Estados Unidos anunció una nueva etapa de presión económica
contra Irán, con sanciones que el secretario del Tesoro, Scott Bessent,
calificó como “las más duras de la historia”.
El funcionario adelantó que las medidas serán detalladas el
próximo lunes y reclamó que otros países acompañen la estrategia de Washington.
El principal foco está puesto en China, el mayor comprador del petróleo iraní.
“Es un golpe doble. Tenemos el bloqueo y vamos a tener las
sanciones más duras de la historia”, afirmó Bessent durante una entrevista con
CNBC. El funcionario sostuvo además que la presión económica busca debilitar al
gobierno de Teherán.
El anuncio se conoció un día después de que el presidente
Donald Trump advirtiera que cualquier país que proporcione asistencia a Irán
podría enfrentar consecuencias económicas.
El petróleo iraní, en el centro de la disputa
La presión sobre China representa uno de los puntos más
delicados de la nueva estrategia estadounidense. Según datos de Kpler
correspondientes a 2025, Beijing adquiere más del 80% del petróleo que exporta
Irán.
Otras estimaciones citadas por Bloomberg ubican esa
participación por encima del 90%. Gran parte del crudo es comprado por
refinerías independientes chinas, conocidas como “teapot”, que tienen una
exposición limitada al sistema financiero estadounidense.
Bessent evitó confirmar si Washington sancionará
directamente a bancos o empresas chinas vinculadas con esas operaciones.
“Muchas conversaciones es mejor tenerlas en privado”, respondió al ser
consultado sobre esa posibilidad.
El secretario del Tesoro también señaló que China depende
del Golfo Pérsico para aproximadamente la mitad de su energía y consideró que
Beijing debería acompañar el plan estadounidense para facilitar la reapertura
del estrecho de Ormuz y reducir la presión sobre el precio del petróleo.
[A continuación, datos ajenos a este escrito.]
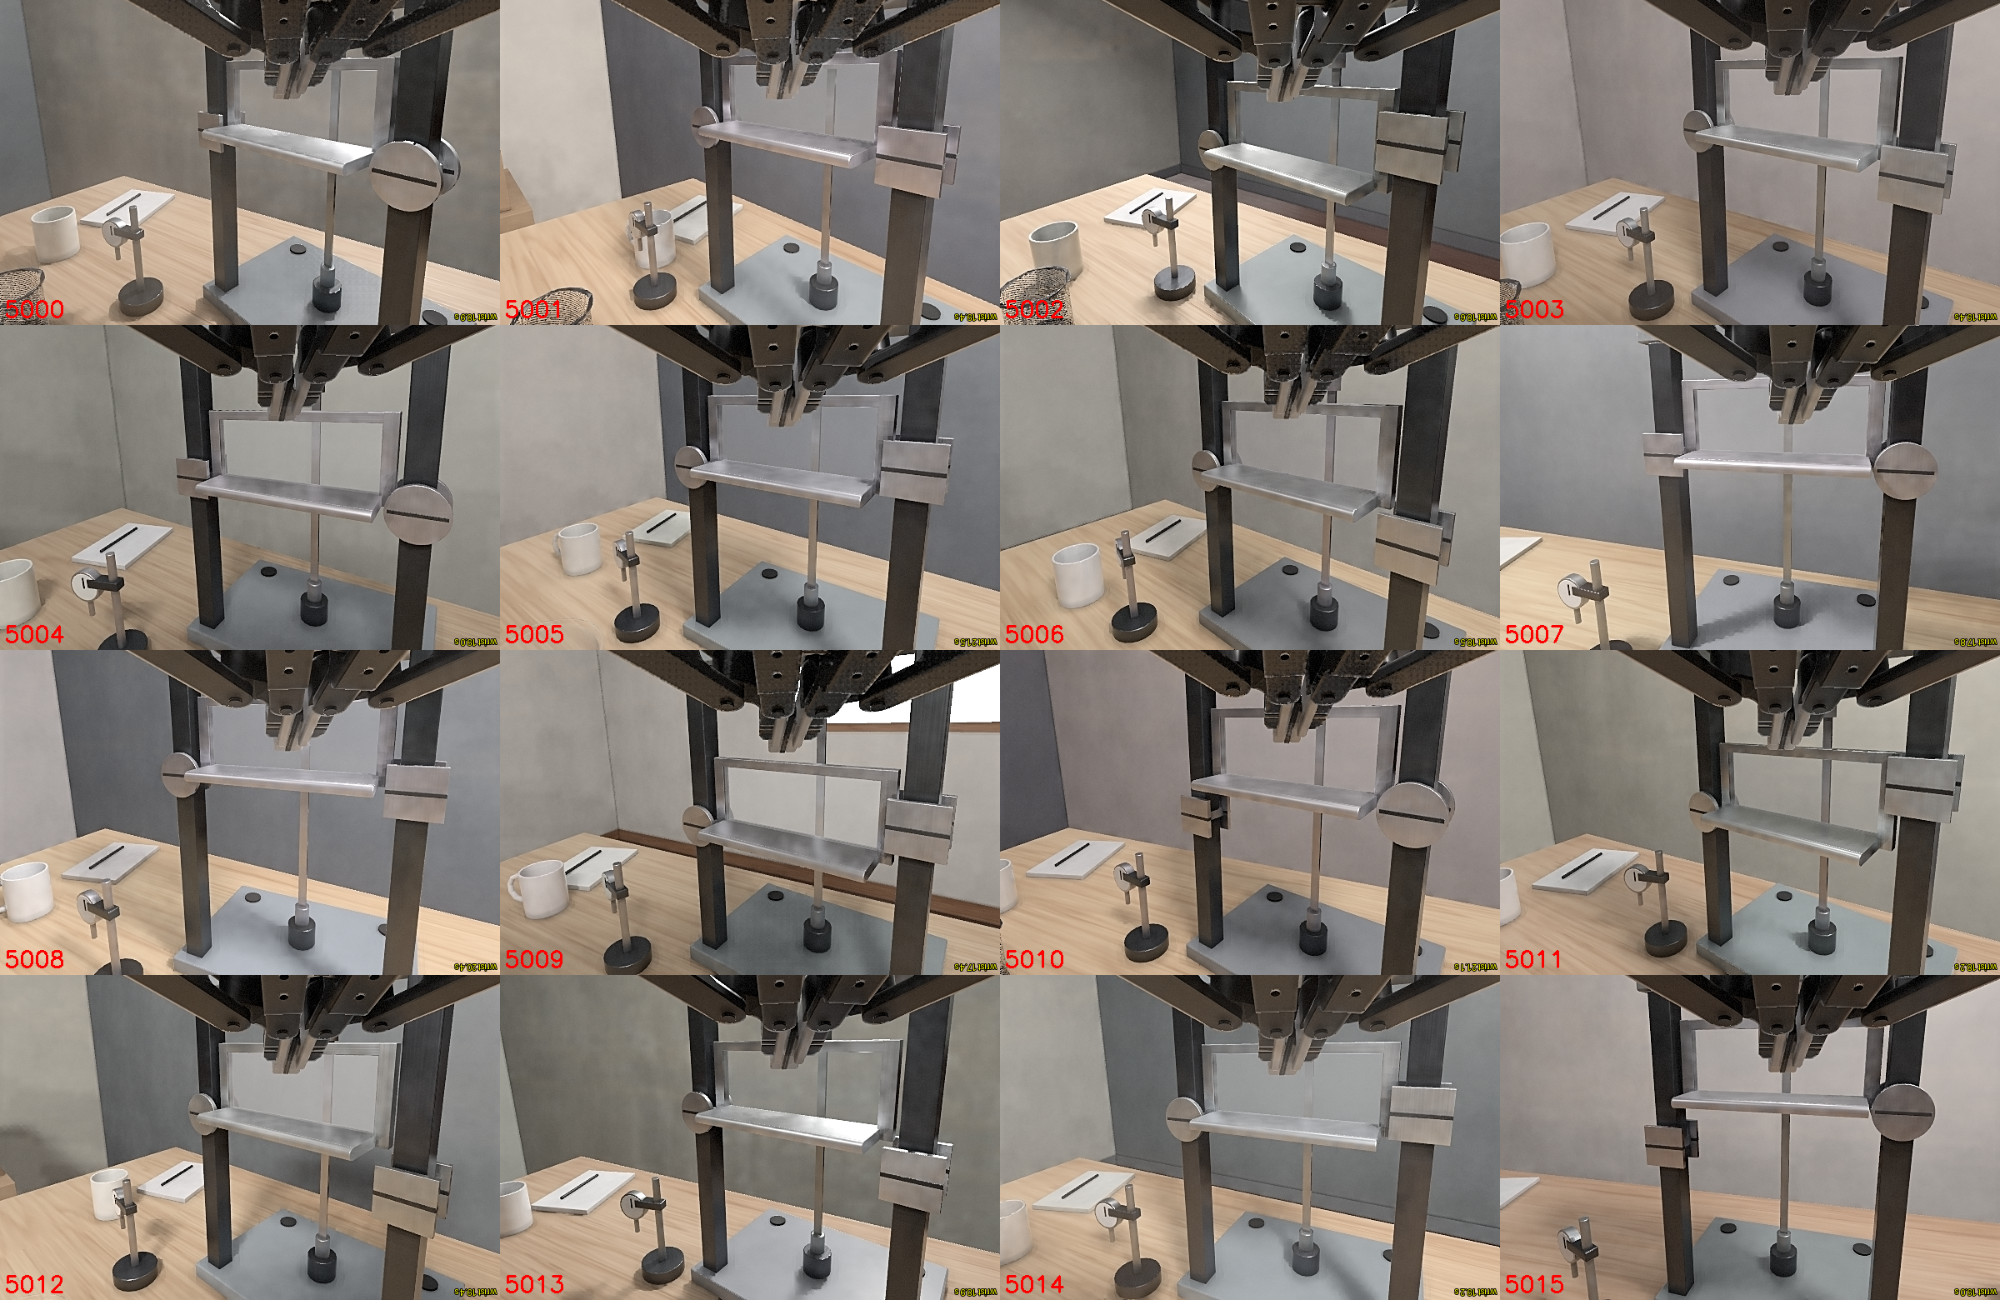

Una disputa que puede afectar a Washington y
Beijing
La relación comercial entre Estados Unidos y China agrega
otro elemento de tensión. Beijing es uno de los principales proveedores de
tierras raras para la industria estadounidense, materiales esenciales para
sectores tecnológicos y de defensa.
Por ese motivo, una eventual ofensiva contra entidades
financieras chinas podría generar nuevas fricciones entre las dos potencias y
afectar negociaciones previstas entre Trump y el presidente chino, Xi Jinping.
Bessent, sin embargo, relativizó el impacto de las nuevas
medidas sobre los mercados. “Creo que los mercados petroleros están
malinterpretando lo que significa esta presión económica”, afirmó luego de que
el precio del crudo alcanzara su mayor nivel en más de tres semanas.
Irán enfrenta una economía cada vez más
debilitada
La estrategia estadounidense se desarrolla mientras Irán
atraviesa una situación económica compleja. El país acumula décadas de
sanciones internacionales y actualmente enfrenta una fuerte depreciación de su
moneda y una inflación que en julio superaba el 60% interanual.
Además, desde julio Washington mantiene un bloqueo naval
sobre los puertos iraníes y los accesos al estrecho de Ormuz, una de las
principales rutas para el transporte mundial de petróleo.
El conflicto entre Estados Unidos e Irán comenzó el 28 de
febrero, cuando fuerzas estadounidenses e israelíes lanzaron ataques conjuntos
contra territorio iraní. Desde entonces, las tensiones militares y económicas
se mantienen como uno de los principales focos de riesgo para los mercados
energéticos.
China deberá definir hasta dónde acompañará a
Washington
Desde Teherán rechazaron las nuevas amenazas. El canciller
iraní, Abás Araqchi, acusó a Trump de utilizar la presión sobre Irán para
desviar la atención de los problemas financieros internos de Estados Unidos.
La Cancillería iraní también calificó las medidas
estadounidenses como “terrorismo económico”. Beijing, por su parte, todavía no
había respondido públicamente a las declaraciones de Bessent.
La definición de China será determinante para medir el
alcance de la nueva estrategia estadounidense: si Beijing mantiene sus compras
de crudo iraní, Washington tendrá dificultades para cerrar una de las
principales vías de ingresos de Teherán; si decide reducirlas, la presión
económica sobre el régimen podría aumentar significativamente.